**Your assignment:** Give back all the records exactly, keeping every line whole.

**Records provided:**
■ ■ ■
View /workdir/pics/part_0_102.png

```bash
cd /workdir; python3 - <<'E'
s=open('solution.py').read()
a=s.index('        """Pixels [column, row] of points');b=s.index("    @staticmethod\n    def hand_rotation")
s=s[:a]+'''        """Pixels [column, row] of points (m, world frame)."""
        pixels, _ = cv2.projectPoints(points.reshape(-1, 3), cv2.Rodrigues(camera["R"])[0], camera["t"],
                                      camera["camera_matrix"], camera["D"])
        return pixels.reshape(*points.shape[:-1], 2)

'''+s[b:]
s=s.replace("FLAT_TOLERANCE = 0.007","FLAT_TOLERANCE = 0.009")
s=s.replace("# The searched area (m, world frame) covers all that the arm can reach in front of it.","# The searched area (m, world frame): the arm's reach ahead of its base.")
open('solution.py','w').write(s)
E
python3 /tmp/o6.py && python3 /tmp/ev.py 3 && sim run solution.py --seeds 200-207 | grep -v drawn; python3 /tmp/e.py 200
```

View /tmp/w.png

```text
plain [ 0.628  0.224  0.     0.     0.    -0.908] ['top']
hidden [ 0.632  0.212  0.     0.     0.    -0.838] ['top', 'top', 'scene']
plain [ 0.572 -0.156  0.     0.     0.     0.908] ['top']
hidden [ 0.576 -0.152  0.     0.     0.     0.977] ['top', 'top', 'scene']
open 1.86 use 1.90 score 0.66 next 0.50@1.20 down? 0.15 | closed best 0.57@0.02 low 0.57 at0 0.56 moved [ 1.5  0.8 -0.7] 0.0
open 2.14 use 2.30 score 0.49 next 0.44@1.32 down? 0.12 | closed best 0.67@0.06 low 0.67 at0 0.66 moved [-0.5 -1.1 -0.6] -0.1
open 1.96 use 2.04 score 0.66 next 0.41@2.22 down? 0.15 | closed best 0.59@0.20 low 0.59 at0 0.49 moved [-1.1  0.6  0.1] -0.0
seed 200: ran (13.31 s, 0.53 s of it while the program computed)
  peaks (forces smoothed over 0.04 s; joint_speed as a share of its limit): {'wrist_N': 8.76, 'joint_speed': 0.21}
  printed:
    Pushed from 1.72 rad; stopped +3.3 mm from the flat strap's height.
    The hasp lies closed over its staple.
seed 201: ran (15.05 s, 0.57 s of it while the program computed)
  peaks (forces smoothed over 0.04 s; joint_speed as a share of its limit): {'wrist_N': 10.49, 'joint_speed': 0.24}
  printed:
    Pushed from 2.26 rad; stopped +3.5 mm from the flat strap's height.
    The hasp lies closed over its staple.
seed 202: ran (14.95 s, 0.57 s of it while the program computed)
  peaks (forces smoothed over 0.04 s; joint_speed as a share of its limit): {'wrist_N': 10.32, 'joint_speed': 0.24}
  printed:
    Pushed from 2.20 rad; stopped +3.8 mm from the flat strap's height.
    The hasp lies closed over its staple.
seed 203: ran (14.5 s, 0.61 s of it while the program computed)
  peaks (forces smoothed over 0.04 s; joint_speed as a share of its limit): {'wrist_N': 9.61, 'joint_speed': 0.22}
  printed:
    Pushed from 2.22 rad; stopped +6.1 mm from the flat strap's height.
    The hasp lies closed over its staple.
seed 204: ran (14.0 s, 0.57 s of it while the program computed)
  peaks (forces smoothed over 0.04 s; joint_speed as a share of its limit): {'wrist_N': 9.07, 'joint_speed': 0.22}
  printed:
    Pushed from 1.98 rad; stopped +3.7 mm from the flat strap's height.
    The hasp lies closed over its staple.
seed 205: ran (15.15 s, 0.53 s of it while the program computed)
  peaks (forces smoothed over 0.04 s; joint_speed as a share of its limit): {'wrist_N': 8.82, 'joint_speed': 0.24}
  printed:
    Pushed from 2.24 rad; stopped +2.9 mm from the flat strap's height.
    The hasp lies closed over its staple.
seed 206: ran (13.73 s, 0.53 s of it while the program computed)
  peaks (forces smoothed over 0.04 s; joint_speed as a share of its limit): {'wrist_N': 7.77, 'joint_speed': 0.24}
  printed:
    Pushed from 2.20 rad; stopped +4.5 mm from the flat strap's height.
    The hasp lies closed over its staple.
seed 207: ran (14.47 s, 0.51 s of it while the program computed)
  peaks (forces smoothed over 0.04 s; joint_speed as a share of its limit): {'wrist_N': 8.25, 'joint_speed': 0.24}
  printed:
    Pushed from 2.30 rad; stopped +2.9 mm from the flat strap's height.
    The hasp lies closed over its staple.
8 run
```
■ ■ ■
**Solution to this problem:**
View /workdir/pics/part_0_102.png

```bash
cd /workdir; python3 - <<'E'
s=open('solution.py').read()
a=s.index('        """Pixels [column, row] of points');b=s.index("    @staticmethod\n    def hand_rotation")
s=s[:a]+'''        """Pixels [column, row] of points (m, world frame)."""
        pixels, _ = cv2.projectPoints(points.reshape(-1, 3), cv2.Rodrigues(camera["R"])[0], camera["t"],
                                      camera["camera_matrix"], camera["D"])
        return pixels.reshape(*points.shape[:-1], 2)

'''+s[b:]
s=s.replace("FLAT_TOLERANCE = 0.007","FLAT_TOLERANCE = 0.009")
s=s.replace("# The searched area (m, world frame) covers all that the arm can reach in front of it.","# The searched area (m, world frame): the arm's reach ahead of its base.")
open('solution.py','w').write(s)
E
python3 /tmp/o6.py && python3 /tmp/ev.py 3 && sim run solution.py --seeds 200-207 | grep -v drawn; python3 /tmp/e.py 200
```

View /tmp/w.png

```text
plain [ 0.628  0.224  0.     0.     0.    -0.908] ['top']
hidden [ 0.632  0.212  0.     0.     0.    -0.838] ['top', 'top', 'scene']
plain [ 0.572 -0.156  0.     0.     0.     0.908] ['top']
hidden [ 0.576 -0.152  0.     0.     0.     0.977] ['top', 'top', 'scene']
open 1.86 use 1.90 score 0.66 next 0.50@1.20 down? 0.15 | closed best 0.57@0.02 low 0.57 at0 0.56 moved [ 1.5  0.8 -0.7] 0.0
open 2.14 use 2.30 score 0.49 next 0.44@1.32 down? 0.12 | closed best 0.67@0.06 low 0.67 at0 0.66 moved [-0.5 -1.1 -0.6] -0.1
open 1.96 use 2.04 score 0.66 next 0.41@2.22 down? 0.15 | closed best 0.59@0.20 low 0.59 at0 0.49 moved [-1.1  0.6  0.1] -0.0
seed 200: ran (13.31 s, 0.53 s of it while the program computed)
  peaks (forces smoothed over 0.04 s; joint_speed as a share of its limit): {'wrist_N': 8.76, 'joint_speed': 0.21}
  printed:
    Pushed from 1.72 rad; stopped +3.3 mm from the flat strap's height.
    The hasp lies closed over its staple.
seed 201: ran (15.05 s, 0.57 s of it while the program computed)
  peaks (forces smoothed over 0.04 s; joint_speed as a share of its limit): {'wrist_N': 10.49, 'joint_speed': 0.24}
  printed:
    Pushed from 2.26 rad; stopped +3.5 mm from the flat strap's height.
    The hasp lies closed over its staple.
seed 202: ran (14.95 s, 0.57 s of it while the program computed)
  peaks (forces smoothed over 0.04 s; joint_speed as a share of its limit): {'wrist_N': 10.32, 'joint_speed': 0.24}
  printed:
    Pushed from 2.20 rad; stopped +3.8 mm from the flat strap's height.
    The hasp lies closed over its staple.
seed 203: ran (14.5 s, 0.61 s of it while the program computed)
  peaks (forces smoothed over 0.04 s; joint_speed as a share of its limit): {'wrist_N': 9.61, 'joint_speed': 0.22}
  printed:
    Pushed from 2.22 rad; stopped +6.1 mm from the flat strap's height.
    The hasp lies closed over its staple.
seed 204: ran (14.0 s, 0.57 s of it while the program computed)
  peaks (forces smoothed over 0.04 s; joint_speed as a share of its limit): {'wrist_N': 9.07, 'joint_speed': 0.22}
  printed:
    Pushed from 1.98 rad; stopped +3.7 mm from the flat strap's height.
    The hasp lies closed over its staple.
seed 205: ran (15.15 s, 0.53 s of it while the program computed)
  peaks (forces smoothed over 0.04 s; joint_speed as a share of its limit): {'wrist_N': 8.82, 'joint_speed': 0.24}
  printed:
    Pushed from 2.24 rad; stopped +2.9 mm from the flat strap's height.
    The hasp lies closed over its staple.
seed 206: ran (13.73 s, 0.53 s of it while the program computed)
  peaks (forces smoothed over 0.04 s; joint_speed as a share of its limit): {'wrist_N': 7.77, 'joint_speed': 0.24}
  printed:
    Pushed from 2.20 rad; stopped +4.5 mm from the flat strap's height.
    The hasp lies closed over its staple.
seed 207: ran (14.47 s, 0.51 s of it while the program computed)
  peaks (forces smoothed over 0.04 s; joint_speed as a share of its limit): {'wrist_N': 8.25, 'joint_speed': 0.24}
  printed:
    Pushed from 2.30 rad; stopped +2.9 mm from the flat strap's height.
    The hasp lies closed over its staple.
8 run
```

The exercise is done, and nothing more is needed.